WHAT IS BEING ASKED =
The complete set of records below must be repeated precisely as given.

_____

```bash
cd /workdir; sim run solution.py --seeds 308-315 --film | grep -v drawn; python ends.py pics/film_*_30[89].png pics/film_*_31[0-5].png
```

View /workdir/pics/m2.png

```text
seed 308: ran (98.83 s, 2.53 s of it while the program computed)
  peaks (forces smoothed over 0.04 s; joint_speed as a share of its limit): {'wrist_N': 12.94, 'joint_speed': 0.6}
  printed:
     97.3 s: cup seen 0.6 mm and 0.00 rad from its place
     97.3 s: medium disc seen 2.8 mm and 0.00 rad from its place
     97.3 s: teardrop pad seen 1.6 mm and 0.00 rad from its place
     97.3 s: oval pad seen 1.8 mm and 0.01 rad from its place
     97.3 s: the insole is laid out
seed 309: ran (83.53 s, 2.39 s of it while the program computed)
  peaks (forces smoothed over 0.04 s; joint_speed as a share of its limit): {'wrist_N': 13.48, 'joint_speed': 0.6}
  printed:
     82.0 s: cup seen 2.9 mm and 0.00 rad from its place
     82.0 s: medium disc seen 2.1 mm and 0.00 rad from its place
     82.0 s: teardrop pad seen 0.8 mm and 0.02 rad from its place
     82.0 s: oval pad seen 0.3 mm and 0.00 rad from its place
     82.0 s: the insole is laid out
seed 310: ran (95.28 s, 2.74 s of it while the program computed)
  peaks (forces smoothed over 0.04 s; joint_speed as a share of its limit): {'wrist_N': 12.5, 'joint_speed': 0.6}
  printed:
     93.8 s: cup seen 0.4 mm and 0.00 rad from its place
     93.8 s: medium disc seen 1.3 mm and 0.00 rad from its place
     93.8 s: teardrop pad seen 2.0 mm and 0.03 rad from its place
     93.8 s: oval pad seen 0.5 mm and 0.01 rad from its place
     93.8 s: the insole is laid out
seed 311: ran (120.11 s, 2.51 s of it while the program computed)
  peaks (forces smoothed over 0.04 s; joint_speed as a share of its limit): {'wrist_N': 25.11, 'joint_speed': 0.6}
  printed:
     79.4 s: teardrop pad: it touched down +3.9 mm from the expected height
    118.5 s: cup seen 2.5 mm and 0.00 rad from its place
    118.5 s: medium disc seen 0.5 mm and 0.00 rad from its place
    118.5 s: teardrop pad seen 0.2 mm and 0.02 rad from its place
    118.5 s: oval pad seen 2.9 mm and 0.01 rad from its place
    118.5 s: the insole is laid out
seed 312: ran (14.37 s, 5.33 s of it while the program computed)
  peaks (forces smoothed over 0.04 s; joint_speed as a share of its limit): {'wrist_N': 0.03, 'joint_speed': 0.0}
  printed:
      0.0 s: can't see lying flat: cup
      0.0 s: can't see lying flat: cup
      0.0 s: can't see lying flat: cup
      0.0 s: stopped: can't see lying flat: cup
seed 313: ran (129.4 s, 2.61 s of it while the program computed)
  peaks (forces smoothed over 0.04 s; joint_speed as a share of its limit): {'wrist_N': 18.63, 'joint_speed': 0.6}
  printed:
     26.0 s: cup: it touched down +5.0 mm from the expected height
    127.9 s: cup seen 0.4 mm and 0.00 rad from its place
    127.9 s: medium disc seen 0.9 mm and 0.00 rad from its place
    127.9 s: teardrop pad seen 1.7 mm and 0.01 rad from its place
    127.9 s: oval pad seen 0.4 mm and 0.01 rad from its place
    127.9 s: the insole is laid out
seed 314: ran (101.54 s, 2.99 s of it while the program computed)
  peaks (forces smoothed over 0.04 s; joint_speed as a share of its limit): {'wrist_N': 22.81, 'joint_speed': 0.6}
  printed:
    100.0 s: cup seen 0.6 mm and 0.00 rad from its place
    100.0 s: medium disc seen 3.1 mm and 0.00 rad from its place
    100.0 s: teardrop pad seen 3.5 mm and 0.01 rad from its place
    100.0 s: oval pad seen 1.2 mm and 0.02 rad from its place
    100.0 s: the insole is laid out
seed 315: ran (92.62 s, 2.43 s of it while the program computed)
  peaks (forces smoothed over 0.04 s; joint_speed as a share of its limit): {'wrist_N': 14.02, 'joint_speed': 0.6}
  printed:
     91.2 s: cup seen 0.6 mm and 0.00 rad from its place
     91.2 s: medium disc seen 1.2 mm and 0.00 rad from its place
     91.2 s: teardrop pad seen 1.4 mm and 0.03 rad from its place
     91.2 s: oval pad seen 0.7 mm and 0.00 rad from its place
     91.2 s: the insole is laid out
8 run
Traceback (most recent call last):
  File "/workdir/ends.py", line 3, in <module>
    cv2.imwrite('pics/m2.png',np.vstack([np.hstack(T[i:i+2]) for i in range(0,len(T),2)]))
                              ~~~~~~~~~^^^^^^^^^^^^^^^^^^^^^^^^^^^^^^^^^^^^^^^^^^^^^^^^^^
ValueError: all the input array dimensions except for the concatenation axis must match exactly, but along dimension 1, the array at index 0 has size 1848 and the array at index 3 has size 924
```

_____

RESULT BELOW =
```bash
cd /workdir; sim run solution.py --seeds 308-315 --film | grep -v drawn; python ends.py pics/film_*_30[89].png pics/film_*_31[0-5].png
```

View /workdir/pics/m2.png

```text
seed 308: ran (98.83 s, 2.53 s of it while the program computed)
  peaks (forces smoothed over 0.04 s; joint_speed as a share of its limit): {'wrist_N': 12.94, 'joint_speed': 0.6}
  printed:
     97.3 s: cup seen 0.6 mm and 0.00 rad from its place
     97.3 s: medium disc seen 2.8 mm and 0.00 rad from its place
     97.3 s: teardrop pad seen 1.6 mm and 0.00 rad from its place
     97.3 s: oval pad seen 1.8 mm and 0.01 rad from its place
     97.3 s: the insole is laid out
seed 309: ran (83.53 s, 2.39 s of it while the program computed)
  peaks (forces smoothed over 0.04 s; joint_speed as a share of its limit): {'wrist_N': 13.48, 'joint_speed': 0.6}
  printed:
     82.0 s: cup seen 2.9 mm and 0.00 rad from its place
     82.0 s: medium disc seen 2.1 mm and 0.00 rad from its place
     82.0 s: teardrop pad seen 0.8 mm and 0.02 rad from its place
     82.0 s: oval pad seen 0.3 mm and 0.00 rad from its place
     82.0 s: the insole is laid out
seed 310: ran (95.28 s, 2.74 s of it while the program computed)
  peaks (forces smoothed over 0.04 s; joint_speed as a share of its limit): {'wrist_N': 12.5, 'joint_speed': 0.6}
  printed:
     93.8 s: cup seen 0.4 mm and 0.00 rad from its place
     93.8 s: medium disc seen 1.3 mm and 0.00 rad from its place
     93.8 s: teardrop pad seen 2.0 mm and 0.03 rad from its place
     93.8 s: oval pad seen 0.5 mm and 0.01 rad from its place
     93.8 s: the insole is laid out
seed 311: ran (120.11 s, 2.51 s of it while the program computed)
  peaks (forces smoothed over 0.04 s; joint_speed as a share of its limit): {'wrist_N': 25.11, 'joint_speed': 0.6}
  printed:
     79.4 s: teardrop pad: it touched down +3.9 mm from the expected height
    118.5 s: cup seen 2.5 mm and 0.00 rad from its place
    118.5 s: medium disc seen 0.5 mm and 0.00 rad from its place
    118.5 s: teardrop pad seen 0.2 mm and 0.02 rad from its place
    118.5 s: oval pad seen 2.9 mm and 0.01 rad from its place
    118.5 s: the insole is laid out
seed 312: ran (14.37 s, 5.33 s of it while the program computed)
  peaks (forces smoothed over 0.04 s; joint_speed as a share of its limit): {'wrist_N': 0.03, 'joint_speed': 0.0}
  printed:
      0.0 s: can't see lying flat: cup
      0.0 s: can't see lying flat: cup
      0.0 s: can't see lying flat: cup
      0.0 s: stopped: can't see lying flat: cup
seed 313: ran (129.4 s, 2.61 s of it while the program computed)
  peaks (forces smoothed over 0.04 s; joint_speed as a share of its limit): {'wrist_N': 18.63, 'joint_speed': 0.6}
  printed:
     26.0 s: cup: it touched down +5.0 mm from the expected height
    127.9 s: cup seen 0.4 mm and 0.00 rad from its place
    127.9 s: medium disc seen 0.9 mm and 0.00 rad from its place
    127.9 s: teardrop pad seen 1.7 mm and 0.01 rad from its place
    127.9 s: oval pad seen 0.4 mm and 0.01 rad from its place
    127.9 s: the insole is laid out
seed 314: ran (101.54 s, 2.99 s of it while the program computed)
  peaks (forces smoothed over 0.04 s; joint_speed as a share of its limit): {'wrist_N': 22.81, 'joint_speed': 0.6}
  printed:
    100.0 s: cup seen 0.6 mm and 0.00 rad from its place
    100.0 s: medium disc seen 3.1 mm and 0.00 rad from its place
    100.0 s: teardrop pad seen 3.5 mm and 0.01 rad from its place
    100.0 s: oval pad seen 1.2 mm and 0.02 rad from its place
    100.0 s: the insole is laid out
seed 315: ran (92.62 s, 2.43 s of it while the program computed)
  peaks (forces smoothed over 0.04 s; joint_speed as a share of its limit): {'wrist_N': 14.02, 'joint_speed': 0.6}
  printed:
     91.2 s: cup seen 0.6 mm and 0.00 rad from its place
     91.2 s: medium disc seen 1.2 mm and 0.00 rad from its place
     91.2 s: teardrop pad seen 1.4 mm and 0.03 rad from its place
     91.2 s: oval pad seen 0.7 mm and 0.00 rad from its place
     91.2 s: the insole is laid out
8 run
Traceback (most recent call last):
  File "/workdir/ends.py", line 3, in <module>
    cv2.imwrite('pics/m2.png',np.vstack([np.hstack(T[i:i+2]) for i in range(0,len(T),2)]))
                              ~~~~~~~~~^^^^^^^^^^^^^^^^^^^^^^^^^^^^^^^^^^^^^^^^^^^^^^^^^^
ValueError: all the input array dimensions except for the concatenation axis must match exactly, but along dimension 1, the array at index 0 has size 1848 and the array at index 3 has size 924
```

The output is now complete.